Glyph is one of the more unique approaches I’ve seen when it comes to 3D platformers. While it hits all the genre’s familiar notes—running and jumping between platforms, avoiding obstacles and collecting treasures—it’s got one little change that makes a big impact: you’re a ball, with the ball-like physics that come with that. When you can bounce and launch yourself off ramps, when sudden changes of direction or quickly coming to a halt are a little tricky, the familiarity of the 3D platformer becomes something entirely new.
The ball in question is Glyph, a little robotic beetle who can curl up into a little sphere, morph ball style. After being reactivated by another beetle-ball among the ruins of a civilization long since destroyed, Glyph is tasked with travelling around the desert wasteland in search of artifacts and gems that can help restore the Temple City of Aaru to its former glory. It’s a simple premise that exists mostly to set up the game’s bouncing platformer antics, and also lends itself to a nice Ancient Egypt-inspired aesthetic.
Those antics mostly involve rolling around and jumping between stone platforms jutting out of the desert sand, trying to avoid falling into it (sand makes beetle-balls explode, it seems). But being a ball, momentum is your greatest asset and mild hindrance: speed will let you launch yourself off a ramp and go much further than you ever could by simply jumping, but it also means stopping movement and changing directions is a little harder than with a legged platform hero, and becomes more difficult as your speed ramps up.
You have a few other tricks up your sleeve, too. Glyph can spread their wings and glide for short bursts, getting some substantial extra distance from the peak of a jump, while a ground-pound move channels the innate bounciness of even a metal robot ball into some extra jump height. You can jump while airborne, but you get only one jump “charge” each time you touch a safe surface, making those ground-pounds especially useful as a sort of bonus jump: you slam into the ground, pick up a charge as you do so, and bounce yourself back into the air without spending that charge like you would with a regular jump.
From this basis, Glyph creates all sorts of clever, creative puzzles. Some ruins are sparse, with an emphasis on setting up and landing long-distance glides. Others have you climbing pillars, or navigating uneven platforms where you need to take extra care to not roll off. Different obstacles and helpful tools add extra layers to Glyph‘s puzzles, like platforms that disappear shortly after you touch them and pads that charge you up with a double jump, with new elements being introduced in almost every new level.
While you can take things slowly if you want to, one jump at a time, momentum is a big part of Glyph—meaning that once you get accustomed to the Glyph’s movement, you can start to experiment with shortcuts and more creative solutions to the puzzles at hand. Why hop along a path one platform at a time when a well placed jump can launch you past the whole lot to a safe landing a few dozen feet away? Why take the long, winding road to your destination when the right angle and a well-timed smash-jump-glide combo can let you make a beeline right for it?

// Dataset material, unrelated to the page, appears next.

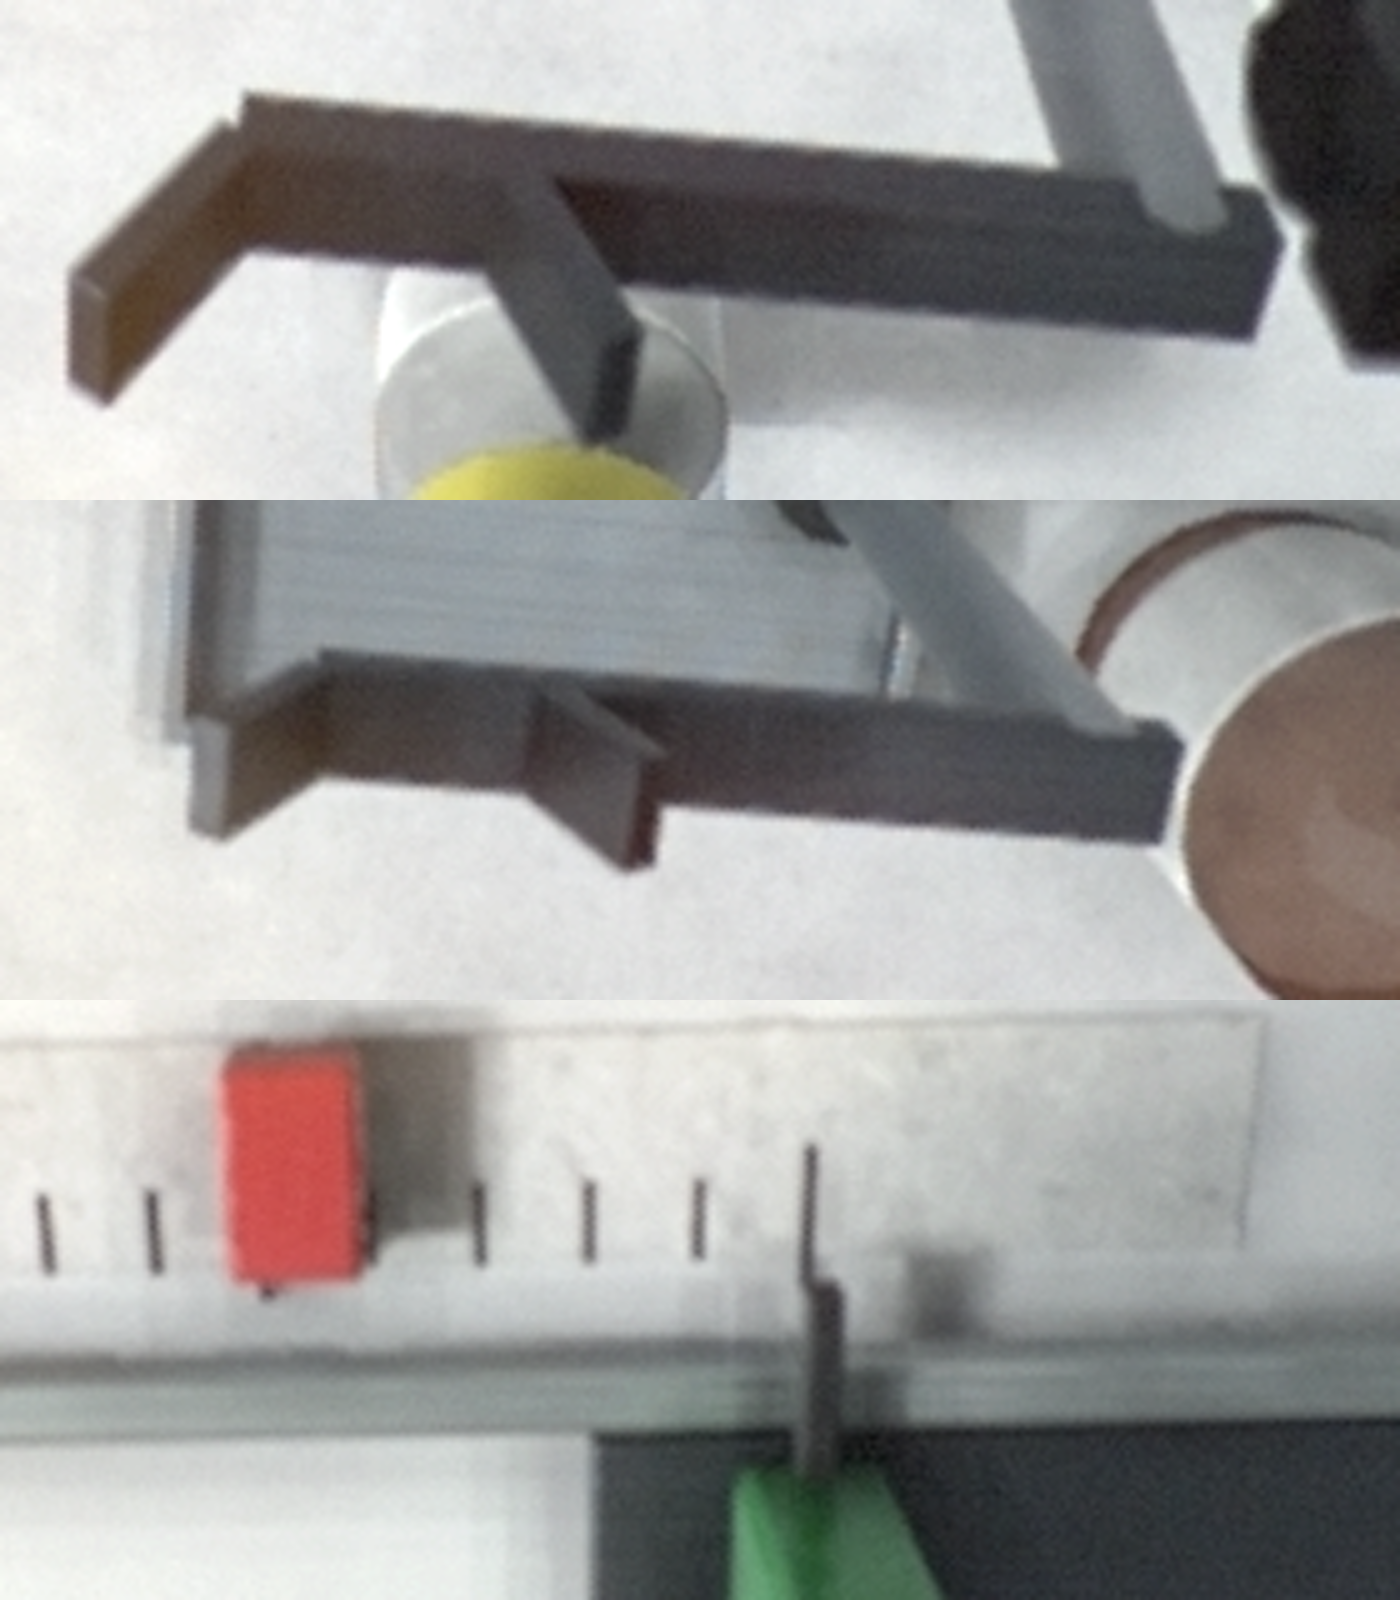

Every level in Glyph is designed with this sort of openness in mind. There are the obvious paths, but nothing stopping you from trying to deviate from them to experiment with quicker, riskier approaches or just different ways of getting to the end. Exploring those limits is a big part of Glyph‘s appeal, and giving you a playground to make that sort of exploration rewarding is a focus for the game’s level design. This is a game built for speedrunners: there are so many ways, big and small, to create your own shortcuts and find little ways to shave milliseconds off a completion time.
That’s helped by controls that are surprisingly responsive, despite the roly-poly nature of Glyph. Sure, you can’t just stop on a dime or suddenly change direction, but you still have plenty of control over the beetle’s movement, both while airborne and while rolling around. It’d be easy for a game like this to overplay the “ball physics” angle to the point that it’s almost impossible to keep the ball on track, but Glyph finds a good balance: those physics are still something you have to contend with, and something that can be your downfall if you get too greedy with a big jump or completely misjudge a landing, but not to the point of feeling like you’re trying to roll a marble along a toothpick.
That said, the difficulty curve can be steep. Responsive as the controls are, Glyph’s unique style of movement still takes some getting used to, and levels ramp up rapidly in terms of what sort of maneuvers they expect you to have mastered in order to deal with the new puzzles they present. With no mid-level checkpoints and some levels that can be rather long, repeatedly dying as you try to figure out how the game wants you to deal with each new challenge can be a nuisance.

But if you can take the time to master it, Glyph can be a rewarding game—in terms of both a wealth of collectibles and secrets to find, and in the intrinsic satisfaction that comes with expertly navigating Glyph through whatever deadly shortcut you’ve decided works for you. With its little round hero and ball-based physics, Glyph puts an interesting twist on the familiarity of the classic 3D platformer.

Glyph is developed by and published by Bolverk Games. It’s available now for Nintendo Switch (reviewed), and a VR version is available for PC.
A review copy was provided to Shindig by the publisher.